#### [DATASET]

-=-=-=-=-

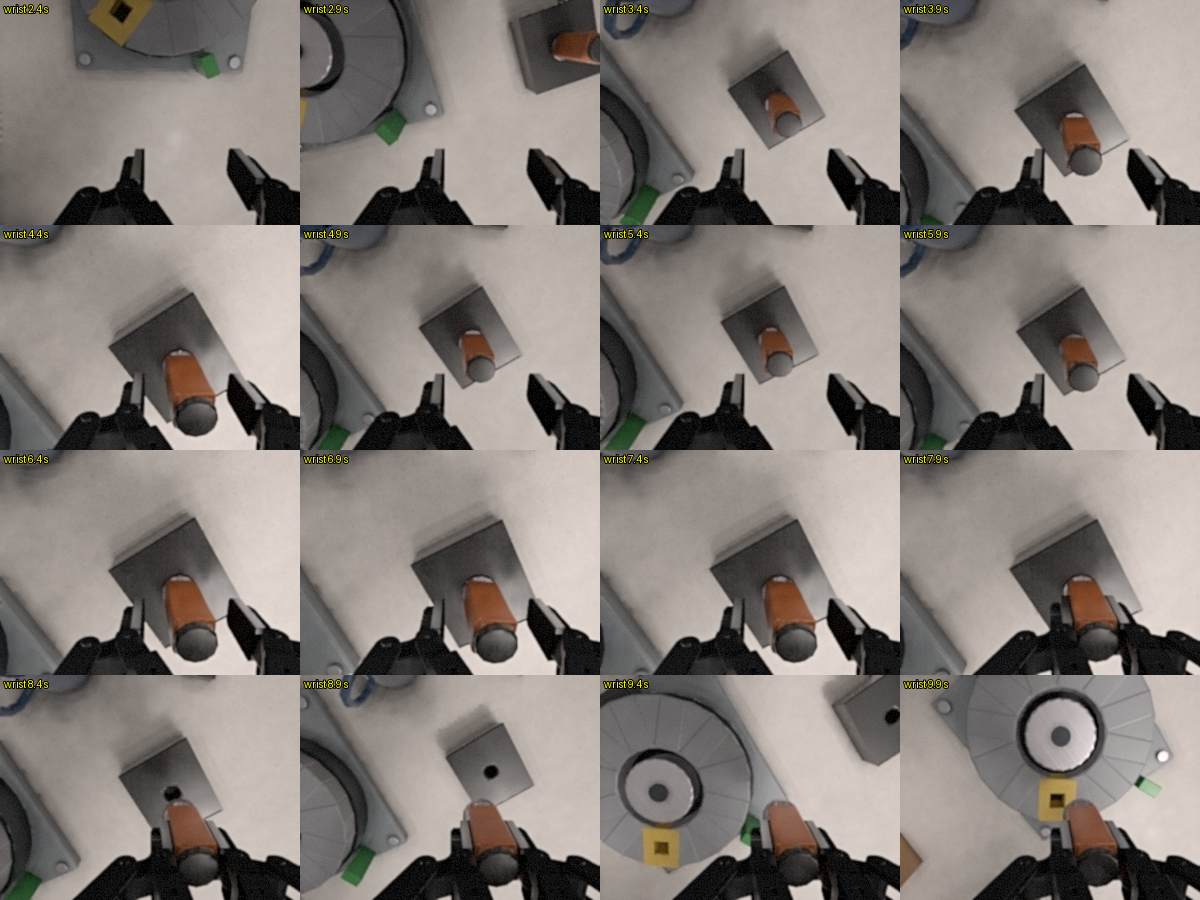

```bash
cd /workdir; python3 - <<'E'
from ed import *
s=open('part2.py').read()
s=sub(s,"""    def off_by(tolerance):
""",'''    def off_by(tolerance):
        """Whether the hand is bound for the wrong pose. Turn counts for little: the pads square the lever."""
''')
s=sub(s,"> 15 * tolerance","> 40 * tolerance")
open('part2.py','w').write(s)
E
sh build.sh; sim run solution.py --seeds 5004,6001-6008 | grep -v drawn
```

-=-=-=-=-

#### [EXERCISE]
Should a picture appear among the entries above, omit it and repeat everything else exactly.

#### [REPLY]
```bash
cd /workdir; python3 - <<'E'
from ed import *
s=open('part2.py').read()
s=sub(s,"""    def off_by(tolerance):
""",'''    def off_by(tolerance):
        """Whether the hand is bound for the wrong pose. Turn counts for little: the pads square the lever."""
''')
s=sub(s,"> 15 * tolerance","> 40 * tolerance")
open('part2.py','w').write(s)
E
sh build.sh; sim run solution.py --seeds 5004,6001-6008 | grep -v drawn
```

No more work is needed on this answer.